This section is from the book "Business Finance", by William Henry Lough. Also available from Amazon: Business Finance, A Practical Study of Financial Management in Private Business Concerns.
In an effort to overcome the disadvantages incident to the partnership relation, many enterprises, especially in Great Britain and the British colonies, have been organized as "joint-stock" companies, which may be briefly defined as a form of limited partnership. In the United States, as we shall see, this movement, though of some importance, has not gone very far because of the superior advantages of the corporate form.

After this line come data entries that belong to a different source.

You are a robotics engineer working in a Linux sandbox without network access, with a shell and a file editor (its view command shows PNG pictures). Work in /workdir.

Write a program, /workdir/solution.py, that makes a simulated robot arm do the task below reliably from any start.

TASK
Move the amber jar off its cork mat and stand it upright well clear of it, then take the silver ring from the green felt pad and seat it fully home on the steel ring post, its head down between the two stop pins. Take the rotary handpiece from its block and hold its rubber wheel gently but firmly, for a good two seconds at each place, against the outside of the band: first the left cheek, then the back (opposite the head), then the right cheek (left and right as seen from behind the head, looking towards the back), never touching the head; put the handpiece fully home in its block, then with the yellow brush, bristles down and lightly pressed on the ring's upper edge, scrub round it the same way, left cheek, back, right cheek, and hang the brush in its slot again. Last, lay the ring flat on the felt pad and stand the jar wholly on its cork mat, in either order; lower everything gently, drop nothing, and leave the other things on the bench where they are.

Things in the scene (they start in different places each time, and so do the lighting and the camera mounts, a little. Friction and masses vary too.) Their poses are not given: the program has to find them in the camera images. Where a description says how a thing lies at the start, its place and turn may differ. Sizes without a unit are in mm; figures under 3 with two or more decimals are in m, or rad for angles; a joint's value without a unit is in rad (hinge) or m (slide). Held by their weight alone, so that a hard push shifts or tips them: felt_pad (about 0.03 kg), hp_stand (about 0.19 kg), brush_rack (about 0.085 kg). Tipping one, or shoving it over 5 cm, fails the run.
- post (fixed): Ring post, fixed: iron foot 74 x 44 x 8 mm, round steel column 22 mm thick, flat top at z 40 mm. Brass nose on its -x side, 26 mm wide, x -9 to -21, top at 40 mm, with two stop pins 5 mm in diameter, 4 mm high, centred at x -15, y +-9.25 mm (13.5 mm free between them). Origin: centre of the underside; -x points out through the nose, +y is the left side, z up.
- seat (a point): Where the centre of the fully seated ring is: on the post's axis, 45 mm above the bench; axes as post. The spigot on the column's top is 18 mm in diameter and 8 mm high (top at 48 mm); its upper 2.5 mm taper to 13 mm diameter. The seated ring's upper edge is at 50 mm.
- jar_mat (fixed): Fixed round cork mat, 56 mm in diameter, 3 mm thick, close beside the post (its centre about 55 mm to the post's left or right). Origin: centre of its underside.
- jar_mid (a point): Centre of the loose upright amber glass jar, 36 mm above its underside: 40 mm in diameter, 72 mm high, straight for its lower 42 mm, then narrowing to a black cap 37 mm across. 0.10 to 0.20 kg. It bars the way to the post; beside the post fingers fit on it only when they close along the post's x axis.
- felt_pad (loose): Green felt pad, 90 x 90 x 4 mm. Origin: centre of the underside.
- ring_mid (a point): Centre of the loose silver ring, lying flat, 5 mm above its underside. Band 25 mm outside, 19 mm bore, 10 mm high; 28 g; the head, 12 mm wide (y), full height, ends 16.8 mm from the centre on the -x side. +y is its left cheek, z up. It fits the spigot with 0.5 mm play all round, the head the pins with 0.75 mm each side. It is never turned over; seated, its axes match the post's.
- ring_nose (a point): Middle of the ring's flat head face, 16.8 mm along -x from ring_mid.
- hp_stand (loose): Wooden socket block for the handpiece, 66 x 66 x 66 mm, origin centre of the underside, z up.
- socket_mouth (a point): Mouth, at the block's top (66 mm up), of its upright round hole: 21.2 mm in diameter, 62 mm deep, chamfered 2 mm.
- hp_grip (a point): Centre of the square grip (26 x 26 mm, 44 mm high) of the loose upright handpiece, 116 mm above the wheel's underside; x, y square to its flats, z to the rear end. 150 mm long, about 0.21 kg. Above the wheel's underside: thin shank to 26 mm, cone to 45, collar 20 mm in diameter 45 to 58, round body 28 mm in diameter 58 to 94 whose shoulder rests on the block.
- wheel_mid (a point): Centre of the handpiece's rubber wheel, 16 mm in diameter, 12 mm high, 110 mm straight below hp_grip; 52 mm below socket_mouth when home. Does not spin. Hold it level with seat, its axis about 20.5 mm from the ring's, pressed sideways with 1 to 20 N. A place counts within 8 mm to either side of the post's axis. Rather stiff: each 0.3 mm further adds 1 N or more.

A limited partnership may only be formed under special laws. It differs from an ordinary partnership in that one or more of its partners are silent or inactive; they share in the profits but take no part in the management of the business. The liability of these partners is limited to the amount actually invested by them in the business. These partners whose liability is limited are called special partners in contradistinction to the her general partners. To secure this restricted liability it necessary to comply closely with the statutory provisions. The procedure necessary to form a limited partnership is almost as formal as the incorporation of a stock company, and failure to observe the required formalities may result in making the special partners liable as general partners. Sometimes it is attempted to secure the benefits of this limited liability without complying with the state law. In such case, the individual who invests his money keeps the matter secret and is known as a dormant or "sleeping" partner. If the arrangement is discovered, he would be liable in exactly the same way and to the same extent as an active partner.